The idea behind this architecture is that the graphics engine uses a high-performance (but small) memory cache. The GPU renders the screen in tiles (sections), processing the same set of commands for each tile, and not for the entire screen. “The intent is to minimize operations that use memory off-chip, therefore keeping power consumption low and performance high. Repeatedly accessing memory off-chip is expensive both in terms of time and power consumption,” Copeland explains. For increased efficiency, Windows 8 comes with additional flags, hints, and new APIs, all of which were meant to minimize the number of times the tiles are rendered. “We have incorporated the use of these into the Metro style app development platform to ensure greater efficiency in apps running on graphics hardware that uses a tile-based rendering architecture,” he continues.
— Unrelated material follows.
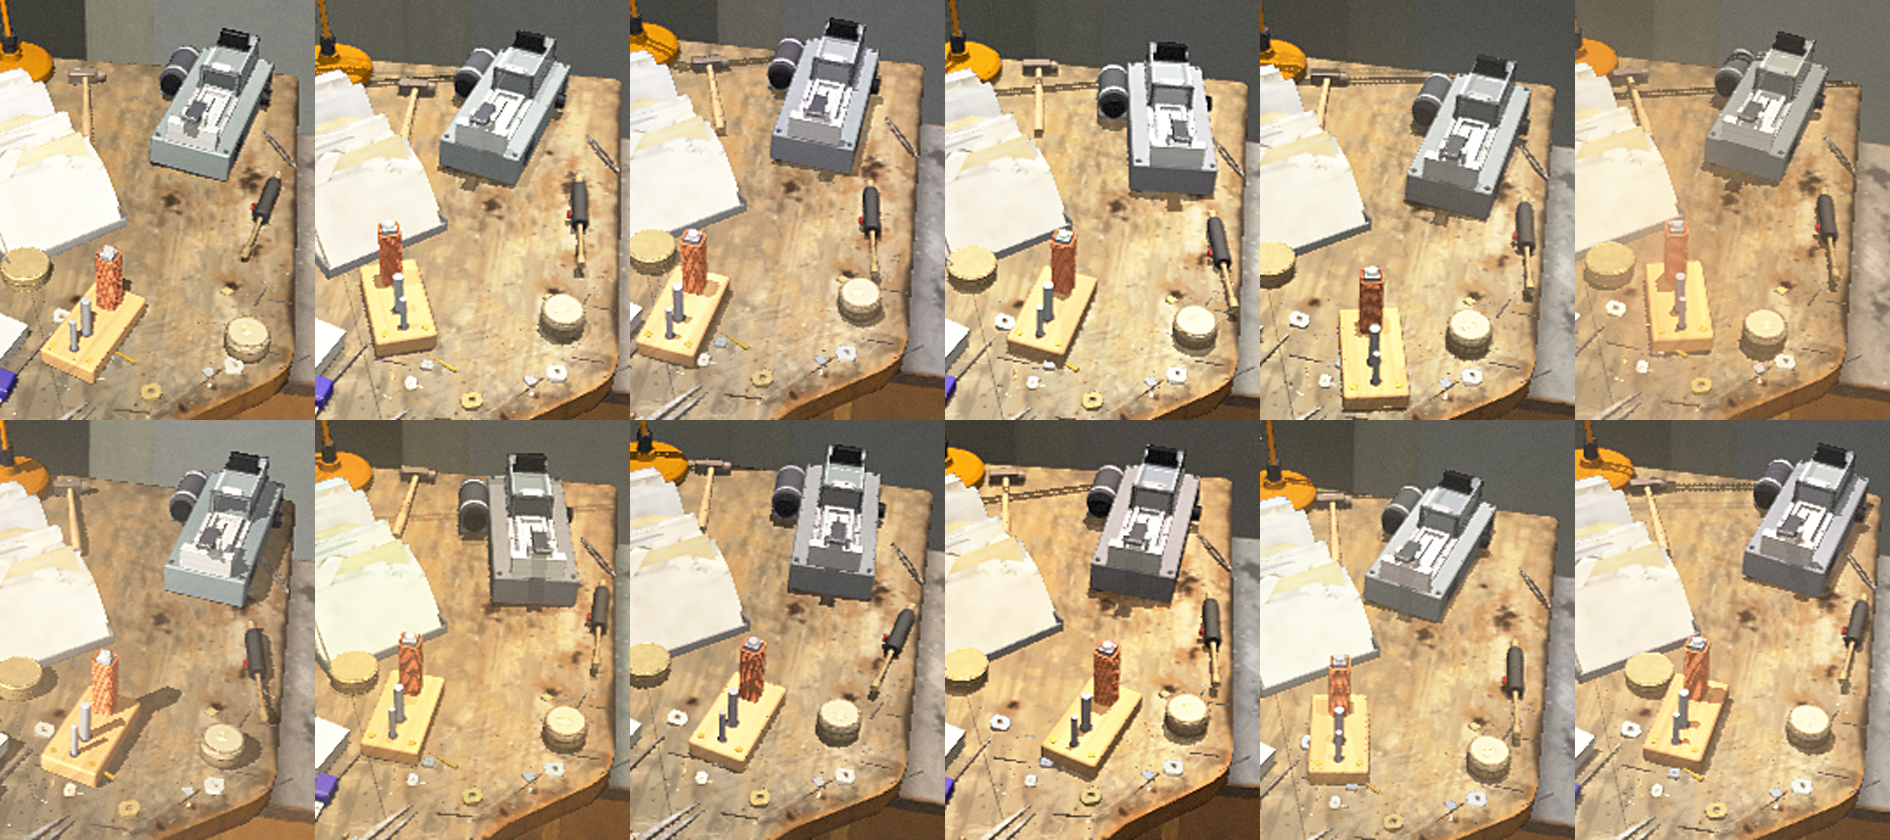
Microsoft also looked into another means to reduce power consumption. One of them involves performing graphics rendering calculations using fewer bits of precision. “For Windows 8, we added new mechanisms for apps to specify the amount of precision needed in their graphical calculations,” Copeland notes. “For example, when doing custom blending of multiple images where the image data is 8 bits per component, the blending computations could be done with 10 bits of precision rather than the default of 32 bits. The reduced precision doesn’t impact image quality, but does reduce power consumption.” The upcoming operating system will arrive on shelves with support for the widest array of graphics hardware ever, spanning from high-end gaming rigs to light-weight, always-connected tablets, he concludes.